A bit off topic perhaps but you may be interested in Peter Greenaway's new epic film project 'the tulse luper suitcases" which uses atomic element no 92 - U - Uranium at its centre.

http://www.kasanderfilm.nl/tulseluperproduction/index.htm

Damien Hirst's Pharmacy bar in London may also be of interest. His Spot paintings would be important to mention perhaps too as they are representations of chemical elements.
david
02.11.04
05:20

Came across this one recently:
The periodic table of condiments

http://web.mit.edu/dryfoo/www/Info/condiments.html
Mike
02.11.04
12:51

Science writer Oliver Sacks is a big fan of periodic tables (he's wearing a periodic table shirt in some of the photos on that page). If you've got a connection to him, he could probably point you in the direction of some great tables.

Blog.Elements (currently down...here's a copycat)

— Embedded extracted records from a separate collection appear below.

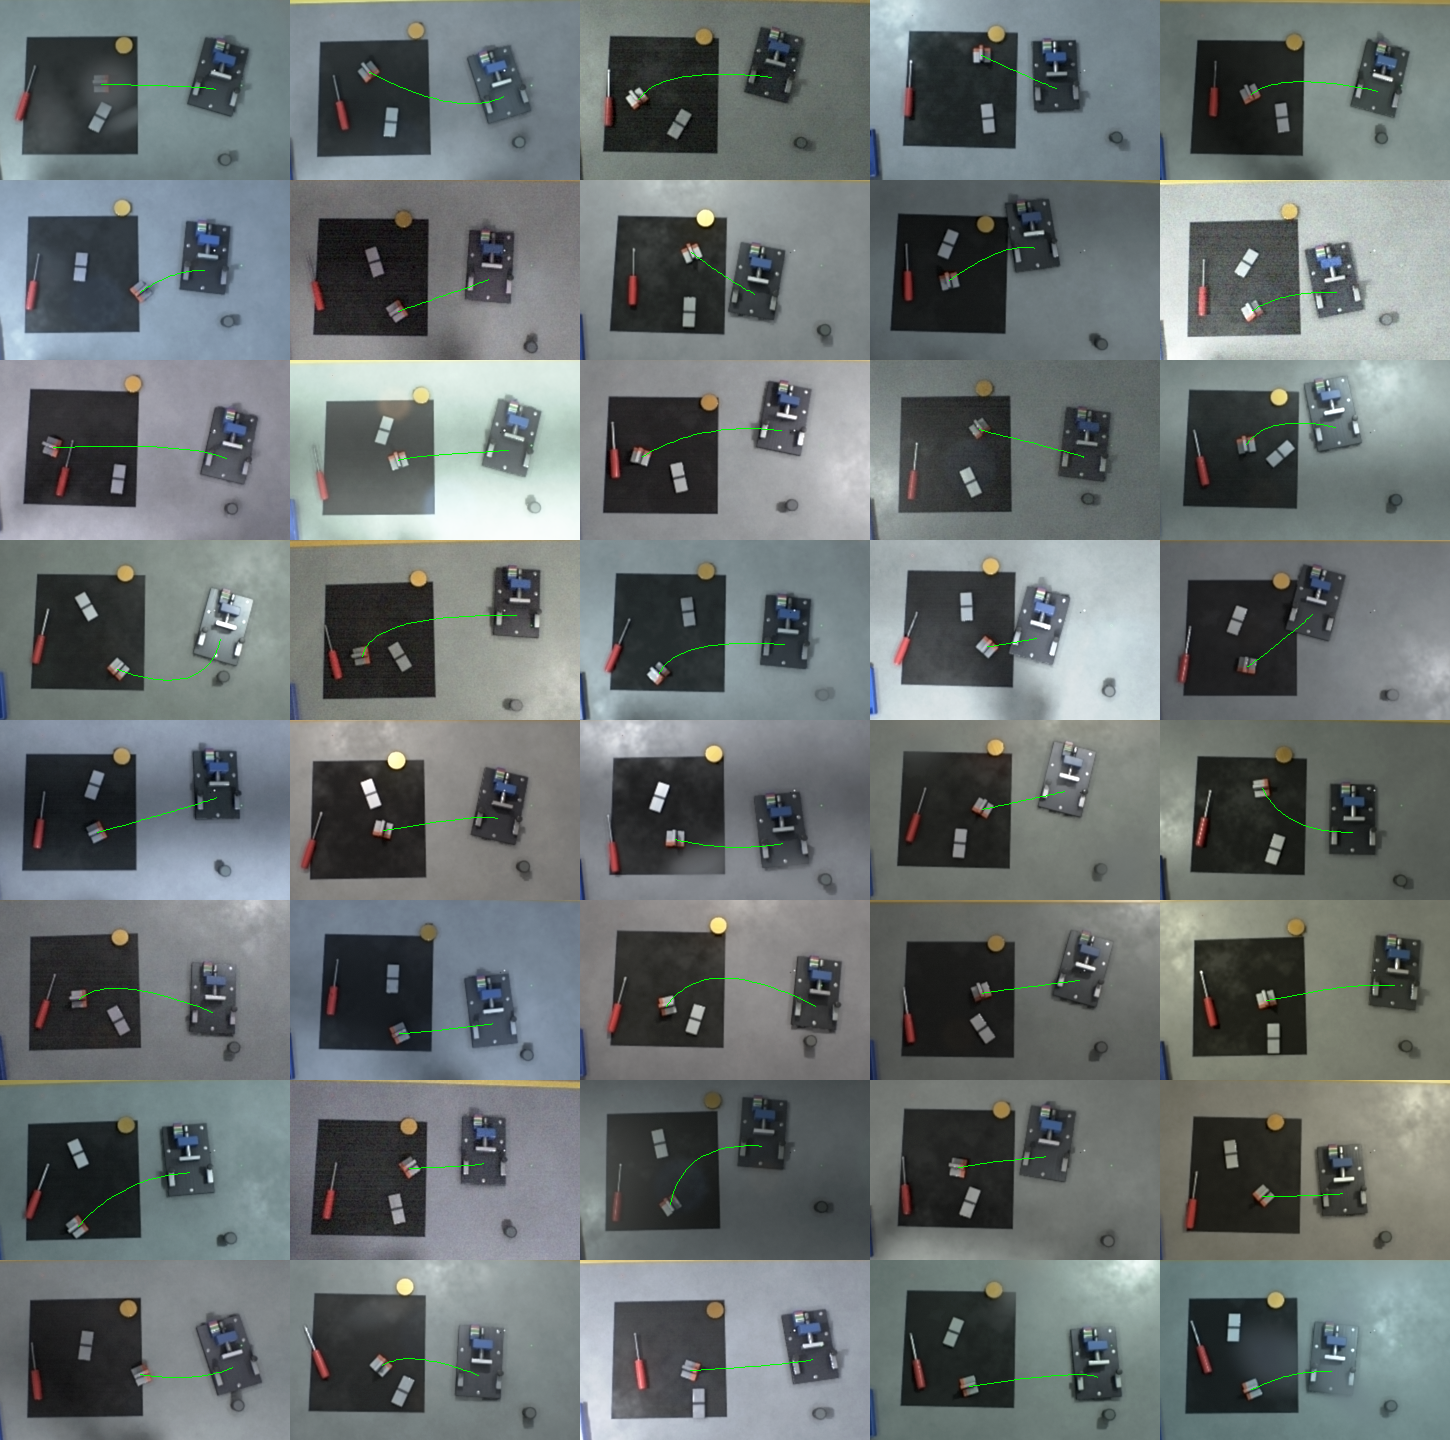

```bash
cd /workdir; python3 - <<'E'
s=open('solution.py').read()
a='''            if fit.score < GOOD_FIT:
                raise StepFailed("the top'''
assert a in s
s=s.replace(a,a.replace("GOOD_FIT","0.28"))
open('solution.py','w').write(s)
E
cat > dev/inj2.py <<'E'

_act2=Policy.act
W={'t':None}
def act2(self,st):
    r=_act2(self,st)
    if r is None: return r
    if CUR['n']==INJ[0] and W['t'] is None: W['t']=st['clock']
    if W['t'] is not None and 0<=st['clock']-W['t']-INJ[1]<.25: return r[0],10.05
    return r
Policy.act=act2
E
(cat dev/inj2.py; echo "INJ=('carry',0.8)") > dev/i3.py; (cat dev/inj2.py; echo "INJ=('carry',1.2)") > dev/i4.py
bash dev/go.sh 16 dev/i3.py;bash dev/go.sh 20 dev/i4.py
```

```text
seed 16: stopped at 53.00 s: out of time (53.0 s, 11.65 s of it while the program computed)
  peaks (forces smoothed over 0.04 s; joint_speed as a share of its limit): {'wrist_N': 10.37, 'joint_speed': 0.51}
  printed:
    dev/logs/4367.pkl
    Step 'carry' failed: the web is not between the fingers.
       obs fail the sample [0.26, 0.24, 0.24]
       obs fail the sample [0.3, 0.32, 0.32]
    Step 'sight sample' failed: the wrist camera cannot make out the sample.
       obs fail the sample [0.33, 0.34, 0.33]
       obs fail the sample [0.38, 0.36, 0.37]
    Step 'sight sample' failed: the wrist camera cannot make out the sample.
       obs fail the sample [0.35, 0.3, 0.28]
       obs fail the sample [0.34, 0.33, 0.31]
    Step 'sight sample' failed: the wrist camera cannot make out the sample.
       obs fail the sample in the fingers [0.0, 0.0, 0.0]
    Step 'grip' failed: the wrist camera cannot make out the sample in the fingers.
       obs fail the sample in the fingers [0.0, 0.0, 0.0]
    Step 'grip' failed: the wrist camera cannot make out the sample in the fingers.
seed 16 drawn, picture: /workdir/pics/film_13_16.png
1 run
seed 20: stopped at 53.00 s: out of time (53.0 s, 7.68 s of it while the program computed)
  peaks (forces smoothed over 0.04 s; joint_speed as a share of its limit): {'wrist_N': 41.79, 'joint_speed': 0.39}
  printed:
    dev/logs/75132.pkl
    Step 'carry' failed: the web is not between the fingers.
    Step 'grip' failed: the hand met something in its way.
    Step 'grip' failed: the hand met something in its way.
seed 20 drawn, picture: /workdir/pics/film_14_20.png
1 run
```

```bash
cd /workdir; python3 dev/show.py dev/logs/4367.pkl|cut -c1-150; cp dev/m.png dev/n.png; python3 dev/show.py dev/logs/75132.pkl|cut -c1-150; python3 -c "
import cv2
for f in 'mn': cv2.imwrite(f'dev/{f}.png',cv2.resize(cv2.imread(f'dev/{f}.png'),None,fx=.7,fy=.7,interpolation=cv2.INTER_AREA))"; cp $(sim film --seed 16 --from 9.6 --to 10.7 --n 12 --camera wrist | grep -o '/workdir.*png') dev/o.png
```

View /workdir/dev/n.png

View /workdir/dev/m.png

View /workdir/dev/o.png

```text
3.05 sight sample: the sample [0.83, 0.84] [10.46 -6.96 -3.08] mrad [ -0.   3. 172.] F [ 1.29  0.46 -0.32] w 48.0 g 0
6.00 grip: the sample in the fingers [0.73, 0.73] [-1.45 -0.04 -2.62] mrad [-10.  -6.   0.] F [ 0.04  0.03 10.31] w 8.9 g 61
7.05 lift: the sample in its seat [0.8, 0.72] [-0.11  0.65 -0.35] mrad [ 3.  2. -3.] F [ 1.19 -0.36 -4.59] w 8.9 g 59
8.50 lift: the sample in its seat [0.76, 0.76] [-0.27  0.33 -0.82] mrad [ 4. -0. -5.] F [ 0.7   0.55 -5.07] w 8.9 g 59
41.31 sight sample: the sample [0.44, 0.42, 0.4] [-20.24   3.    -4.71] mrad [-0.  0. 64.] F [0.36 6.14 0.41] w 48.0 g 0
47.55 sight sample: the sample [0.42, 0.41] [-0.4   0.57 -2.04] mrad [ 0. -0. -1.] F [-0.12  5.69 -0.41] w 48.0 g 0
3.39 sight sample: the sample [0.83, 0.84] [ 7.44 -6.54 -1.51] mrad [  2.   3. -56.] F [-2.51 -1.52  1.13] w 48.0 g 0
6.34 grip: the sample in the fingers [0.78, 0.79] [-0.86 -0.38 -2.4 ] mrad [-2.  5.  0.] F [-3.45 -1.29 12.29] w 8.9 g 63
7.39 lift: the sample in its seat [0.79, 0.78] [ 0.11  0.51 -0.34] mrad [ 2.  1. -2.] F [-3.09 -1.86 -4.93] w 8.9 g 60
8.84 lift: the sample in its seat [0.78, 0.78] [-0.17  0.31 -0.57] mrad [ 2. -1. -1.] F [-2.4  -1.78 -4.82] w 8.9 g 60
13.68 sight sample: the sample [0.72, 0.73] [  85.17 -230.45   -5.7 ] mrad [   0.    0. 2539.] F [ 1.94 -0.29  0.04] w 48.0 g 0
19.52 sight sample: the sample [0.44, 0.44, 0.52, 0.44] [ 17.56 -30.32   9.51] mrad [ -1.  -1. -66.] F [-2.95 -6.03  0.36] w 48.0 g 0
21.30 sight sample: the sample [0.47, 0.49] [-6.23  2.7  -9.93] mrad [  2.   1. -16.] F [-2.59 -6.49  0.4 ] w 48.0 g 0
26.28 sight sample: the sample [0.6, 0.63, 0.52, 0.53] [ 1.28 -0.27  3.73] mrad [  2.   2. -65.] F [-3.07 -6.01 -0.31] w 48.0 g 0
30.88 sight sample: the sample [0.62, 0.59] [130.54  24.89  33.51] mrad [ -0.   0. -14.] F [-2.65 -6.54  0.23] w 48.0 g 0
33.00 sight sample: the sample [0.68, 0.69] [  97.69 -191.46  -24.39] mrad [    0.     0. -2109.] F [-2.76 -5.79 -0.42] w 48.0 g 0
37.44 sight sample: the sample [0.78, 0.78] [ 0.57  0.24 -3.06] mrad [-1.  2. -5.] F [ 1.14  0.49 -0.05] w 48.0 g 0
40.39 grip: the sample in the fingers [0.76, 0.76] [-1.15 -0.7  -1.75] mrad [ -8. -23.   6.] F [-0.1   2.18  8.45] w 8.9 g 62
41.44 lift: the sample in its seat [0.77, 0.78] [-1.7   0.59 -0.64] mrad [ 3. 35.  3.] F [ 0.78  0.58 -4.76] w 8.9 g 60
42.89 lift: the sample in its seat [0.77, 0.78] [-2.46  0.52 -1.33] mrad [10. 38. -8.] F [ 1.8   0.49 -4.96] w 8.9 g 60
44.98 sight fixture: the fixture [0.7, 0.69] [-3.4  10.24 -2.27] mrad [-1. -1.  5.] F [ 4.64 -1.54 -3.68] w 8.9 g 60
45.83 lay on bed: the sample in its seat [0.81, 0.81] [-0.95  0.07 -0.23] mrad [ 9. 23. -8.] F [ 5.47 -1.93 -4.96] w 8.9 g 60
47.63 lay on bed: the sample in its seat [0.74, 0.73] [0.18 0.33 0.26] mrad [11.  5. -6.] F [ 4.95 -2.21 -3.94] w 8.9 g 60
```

The Periodic Table of Science Fiction
jkottke
02.15.04
06:02

There's a very very big Periodic Table in the Lecture hall of the Natural Science building in Kabul University. If you need to see it, go to the Chancellor's Office and look for Mukhtar (he is the assistant to the Chancellor) and ask if you can see it. (Yes, it is in Kabul, Afghanistan)
The Pageman
02.15.04
11:32

Thank you everyone for adding links to more Periodic Tables. I have also received some interesting examples off-site that I want to share here.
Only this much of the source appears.